Russia has stepped up its territorial gains in Ukraine ahead of the highly anticipated peace talks with US President Donald Trump on Friday.
Battlefield reports claim Russian sabotage and reconnaisance teams have breached weak points in eastern Ukraine, advancing up to six miles past the front line in two days, in what may prove to be a “breakthrough” for Vladimir Putin.
It comes just days before the Trump-Putin summit in Alaska, which European leaders fear could end in peace terms imposed on an unlawfully shrunken Ukraine.
In one of the most extensive incursions so far this year, Russian troops advanced near the coal-mining town of Dobropillia, part of Putin's campaign to take full control of Ukraine's Donetsk region.
Ukraine's military dispatched reserve troops, saying they were in difficult combat against Russian soldiers.
The site holds key strategic value. A Russian foothold there could cut off Kramatorsk, one of Kyiv’s last major strongholds in the Donbas. Losing the city would bring Putin close to full control of the region and boost his leverage in talks with Trump’s administration over Ukraine’s future.
"This breakthrough is like a gift to Putin and Trump during the negotiations," said Sergei Markov, a former Kremlin adviser.
Ukraine's military meanwhile said it had retaken two villages in the eastern region of Sumy on Monday, part of a small reversal in more than a year of slow, attritional Russian gains in the southeast.

Russia, which launched its full-scale invasion of Ukraine in February 2022, has mounted a new offensive this year in Sumy after Putin demanded a "buffer zone" there.
Ukraine and its European allies fear that Trump, keen to claim credit for making peace and seal new business deals with Russia's government, will end up rewarding Putin for his 11 years spent in efforts to seize Ukrainian territory, the last three in open warfare.
Trump has said any peace deal would involve "some swapping of territories to the betterment of both" Russia and Ukraine, which has up to now depended on the US as its main arms supplier.
But because all the areas being contested lie within Ukraine, President Volodymyr Zelenskiy and his European Union allies fear that he will face pressure to give up far more than Russia does.
Trump's administration tempered expectations on Tuesday for major progress toward a ceasefire, calling his meeting on Friday with Putin in Alaska a "listening exercise."

Zelenskiy and most of his European counterparts have said a lasting peace cannot be secured without Ukraine at the negotiating table, and a deal must comply with international law, Ukraine's sovereignty and its territorial integrity.
They will hold a virtual meeting with Trump on Wednesday to underscore those concerns before the Putin summit, the first U.S.-Russia summit since 2021.

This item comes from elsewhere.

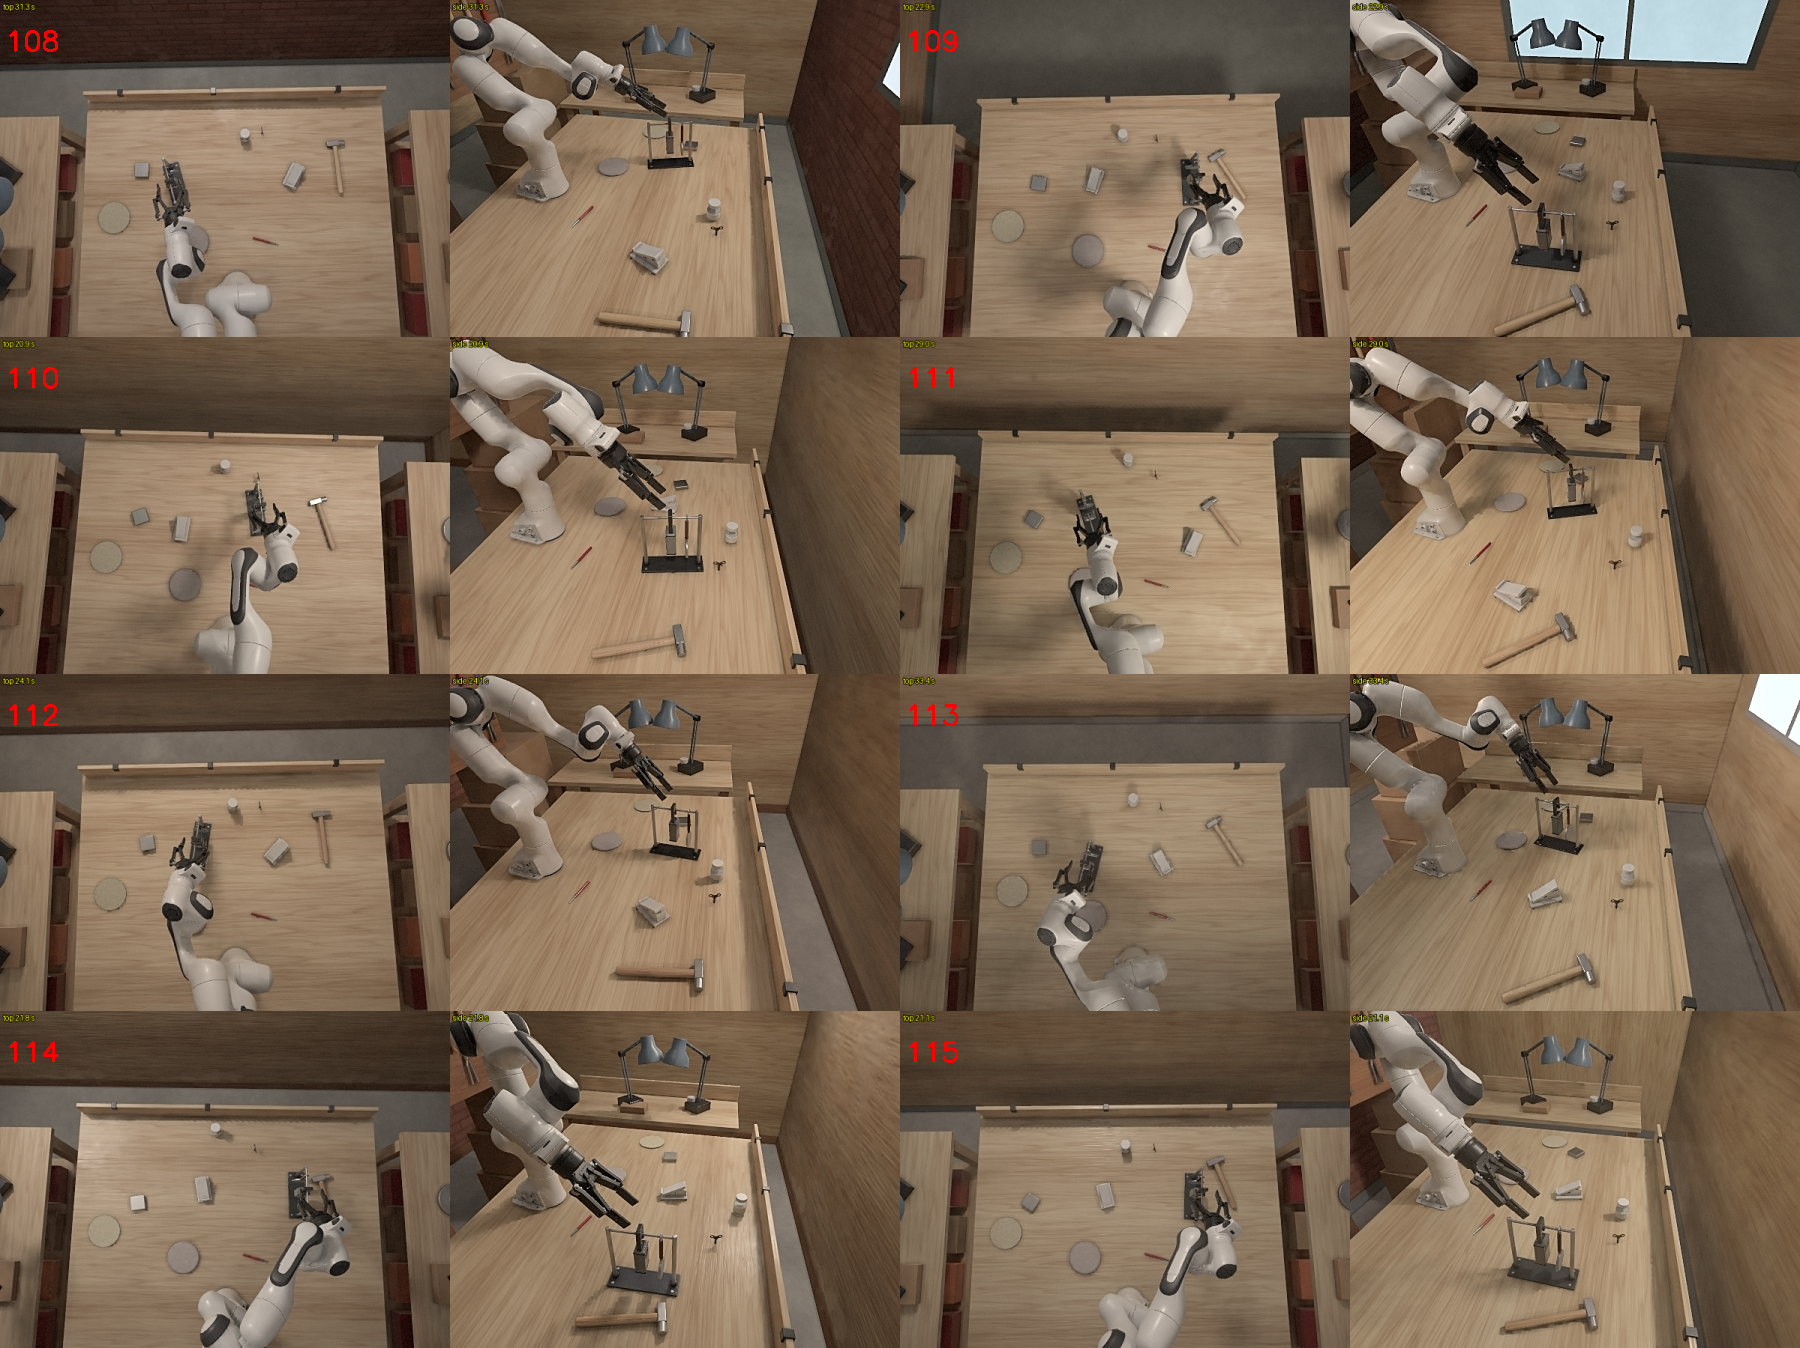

"An imitated rather than genuine peace will not hold for long and will only encourage Russia to seize even more territory," Zelenskiy said in a statement on Tuesday.
Zelenskiy said Russia must agree to a ceasefire before territorial issues are discussed. He would reject any Russian proposal that Ukraine pull its troops from the eastern Donbas region and cede its defensive lines.
Asked why Zelenskiy was not joining the US and Russian leaders at the Alaska summit, a White House spokeswoman said on Tuesday that the bilateral meeting had been proposed by Putin, and that Trump accepted to get a "better understanding" of how to end the war.
"Only one party that's involved in this war is going to be present, and so this is for the president to go and to get a more firm and better understanding of how we can hopefully bring this war to an end," press secretary Karoline Leavitt told reporters. "You need both countries to agree to a deal."
Trump is open to a trilateral meeting with Putin and Zelenskiy later, Leavitt said.